Castilla la común, 50

 

 



 Los castellanos, gallegos, catalanes y otros pueblos de España no necesitamos pinganillos para entendernos con relativa facilidad. Hablamos lenguas romances muy parecidas, convivimos sin conflictos lingüísticos reales y, fuera de nuestras fronteras, somos capaces de desenvolvernos con cierta solvencia entre gentes de habla portuguesa e italiana. Con un poco de buena voluntad y educación, a nadie debería incomodarle oír las distintas voces de España en el Congreso o en la plaza pública y todos deberíamos prestar más atención al contenido de los discursos políticos que al idioma en que se expresen. Sin duda el caso del euskera es diferente pero, teniendo en cuenta el arraigo del castellano en Navarra y Euskadi, carece de fundamento apelar en nuestro país a la maldición de Babel.


A nadie se le escapa, sin embargo, que la reforma legal que permite el uso de las lenguas cooficiales en el Congreso no ha sido fruto de una iniciativa popular a favor de la diversidad lingüística y la concordia, sino consecuencia de unos resultados electorales tan estrechos que obligan a la negociación entre los partidos mayoritarios y minoritarios. Por ello la oposición denuncia el oportunismo de la medida y no le falta razón: la  fiesta de la diversidad ha sido una tribuna privilegiada para que se luzcan los cínicos, los nacionalistas monopolicen las lenguas y los intolerantes se echen al monte; no obstante, si se ha avanzado un solo paso hacia la fraternidad entre los pueblos, bendita sea.

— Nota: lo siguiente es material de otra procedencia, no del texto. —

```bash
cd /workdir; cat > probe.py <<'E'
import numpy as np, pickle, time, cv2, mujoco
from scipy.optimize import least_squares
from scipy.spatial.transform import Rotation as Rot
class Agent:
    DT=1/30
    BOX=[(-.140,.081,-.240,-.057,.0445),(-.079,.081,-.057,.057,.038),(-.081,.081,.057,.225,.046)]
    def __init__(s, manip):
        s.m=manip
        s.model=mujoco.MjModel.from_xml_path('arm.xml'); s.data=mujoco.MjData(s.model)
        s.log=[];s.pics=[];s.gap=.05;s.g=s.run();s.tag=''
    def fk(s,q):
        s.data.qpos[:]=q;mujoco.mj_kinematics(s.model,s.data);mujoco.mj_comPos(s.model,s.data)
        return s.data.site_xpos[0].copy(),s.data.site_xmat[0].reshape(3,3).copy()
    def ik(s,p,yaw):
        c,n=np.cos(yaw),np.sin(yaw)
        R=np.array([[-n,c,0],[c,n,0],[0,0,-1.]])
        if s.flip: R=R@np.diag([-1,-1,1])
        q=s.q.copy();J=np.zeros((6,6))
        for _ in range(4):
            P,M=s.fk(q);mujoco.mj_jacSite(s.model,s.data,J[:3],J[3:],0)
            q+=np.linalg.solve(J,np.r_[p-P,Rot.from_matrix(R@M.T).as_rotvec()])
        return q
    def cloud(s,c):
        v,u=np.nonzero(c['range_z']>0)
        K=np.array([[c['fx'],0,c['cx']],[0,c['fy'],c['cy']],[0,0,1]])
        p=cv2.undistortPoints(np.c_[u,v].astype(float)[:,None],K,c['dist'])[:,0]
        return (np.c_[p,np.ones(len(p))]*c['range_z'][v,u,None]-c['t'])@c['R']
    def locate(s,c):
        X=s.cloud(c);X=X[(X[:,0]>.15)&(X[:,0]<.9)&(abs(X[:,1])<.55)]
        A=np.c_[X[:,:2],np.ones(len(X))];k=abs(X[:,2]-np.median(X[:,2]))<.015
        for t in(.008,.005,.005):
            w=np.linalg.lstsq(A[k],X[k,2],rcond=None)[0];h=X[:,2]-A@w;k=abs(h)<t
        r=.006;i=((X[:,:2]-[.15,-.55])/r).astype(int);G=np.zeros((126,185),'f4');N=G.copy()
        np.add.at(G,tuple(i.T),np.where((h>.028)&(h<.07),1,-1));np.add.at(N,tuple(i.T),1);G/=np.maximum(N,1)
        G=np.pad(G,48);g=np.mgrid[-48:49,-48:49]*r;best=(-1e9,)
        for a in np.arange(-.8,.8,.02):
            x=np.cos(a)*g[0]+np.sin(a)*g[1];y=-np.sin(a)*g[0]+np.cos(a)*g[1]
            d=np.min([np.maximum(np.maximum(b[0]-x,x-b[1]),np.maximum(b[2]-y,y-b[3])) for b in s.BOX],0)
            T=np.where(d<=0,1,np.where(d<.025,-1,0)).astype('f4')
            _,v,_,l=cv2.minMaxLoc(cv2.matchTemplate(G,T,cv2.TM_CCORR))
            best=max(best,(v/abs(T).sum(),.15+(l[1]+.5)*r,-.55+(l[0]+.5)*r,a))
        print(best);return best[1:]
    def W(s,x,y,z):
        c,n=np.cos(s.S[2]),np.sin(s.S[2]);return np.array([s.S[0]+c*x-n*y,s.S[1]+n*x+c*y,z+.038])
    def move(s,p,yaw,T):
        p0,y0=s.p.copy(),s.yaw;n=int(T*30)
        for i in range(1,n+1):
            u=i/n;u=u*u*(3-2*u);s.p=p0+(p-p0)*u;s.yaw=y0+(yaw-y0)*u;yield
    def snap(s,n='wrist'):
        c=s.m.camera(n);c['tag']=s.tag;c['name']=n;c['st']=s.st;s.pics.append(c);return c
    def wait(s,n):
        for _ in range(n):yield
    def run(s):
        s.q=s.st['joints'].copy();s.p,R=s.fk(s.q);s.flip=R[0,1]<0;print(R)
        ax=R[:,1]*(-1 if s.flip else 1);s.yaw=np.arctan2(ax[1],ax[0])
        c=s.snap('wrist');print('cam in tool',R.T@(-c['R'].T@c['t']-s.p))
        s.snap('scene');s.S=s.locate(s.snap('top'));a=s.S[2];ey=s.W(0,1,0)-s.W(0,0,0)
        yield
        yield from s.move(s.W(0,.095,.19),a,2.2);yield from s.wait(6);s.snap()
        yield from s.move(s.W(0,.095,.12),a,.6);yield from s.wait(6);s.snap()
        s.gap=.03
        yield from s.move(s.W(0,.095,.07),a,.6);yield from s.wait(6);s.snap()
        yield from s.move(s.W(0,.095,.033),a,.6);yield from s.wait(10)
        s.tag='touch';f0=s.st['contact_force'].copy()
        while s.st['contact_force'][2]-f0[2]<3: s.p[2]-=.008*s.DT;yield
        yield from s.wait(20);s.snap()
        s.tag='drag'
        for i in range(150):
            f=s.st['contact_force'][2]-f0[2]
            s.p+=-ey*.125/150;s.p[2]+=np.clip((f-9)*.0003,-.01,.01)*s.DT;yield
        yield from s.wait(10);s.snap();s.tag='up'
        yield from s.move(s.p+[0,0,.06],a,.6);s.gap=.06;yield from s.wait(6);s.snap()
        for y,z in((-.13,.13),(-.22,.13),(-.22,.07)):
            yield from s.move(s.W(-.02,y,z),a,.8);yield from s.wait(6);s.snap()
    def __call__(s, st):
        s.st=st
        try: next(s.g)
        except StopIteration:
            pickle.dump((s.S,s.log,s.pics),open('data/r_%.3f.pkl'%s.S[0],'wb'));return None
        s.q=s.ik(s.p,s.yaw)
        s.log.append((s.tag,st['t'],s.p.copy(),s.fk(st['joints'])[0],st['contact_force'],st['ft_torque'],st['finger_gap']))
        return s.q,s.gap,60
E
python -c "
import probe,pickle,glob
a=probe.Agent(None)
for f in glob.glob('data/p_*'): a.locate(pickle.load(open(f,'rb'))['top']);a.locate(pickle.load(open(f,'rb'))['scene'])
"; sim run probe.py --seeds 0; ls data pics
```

Valga como aviso para navegantes la puesta en escena de los congresistas de extrema derecha que abandonaron el Salón de Sesiones en estampida. Protestaban de este modo soez contra el uso del gallego, catalán y euskera en la Cámara: lenguas, por cierto, en las que disertaron algunos  representantes de partidos conservadores con ideologías económicas y sociales muy próximas a las suyas y muy alejadas, en cambio, de las que otros defendieron en perfecto castellano. En cuanto a los que se negaron a utilizar el pinganillo,  era manifiesta cierta chulería desafiante y ninguna voluntad de aguzar los oídos para entender al prójimo, aunque quién sabe, quizá hubiera quien no los necesitara.


En la alta política y en la escuela elemental, nadie debería imponer el castellano a nadie. Hablen esta lengua quienes la tengan por propia o la elijan libremente, pero nunca  por imperativo legal. Y hablen los demás en las suyas, que todos nos entenderemos sin tener que recurrir a pinganillos, subtítulos e intérpretes, como pasa en la calle. En un país en el que para ser profesor de castellano, filosofía o historia hay que acreditar conocimientos de inglés, malo será que no consigamos comunicarnos.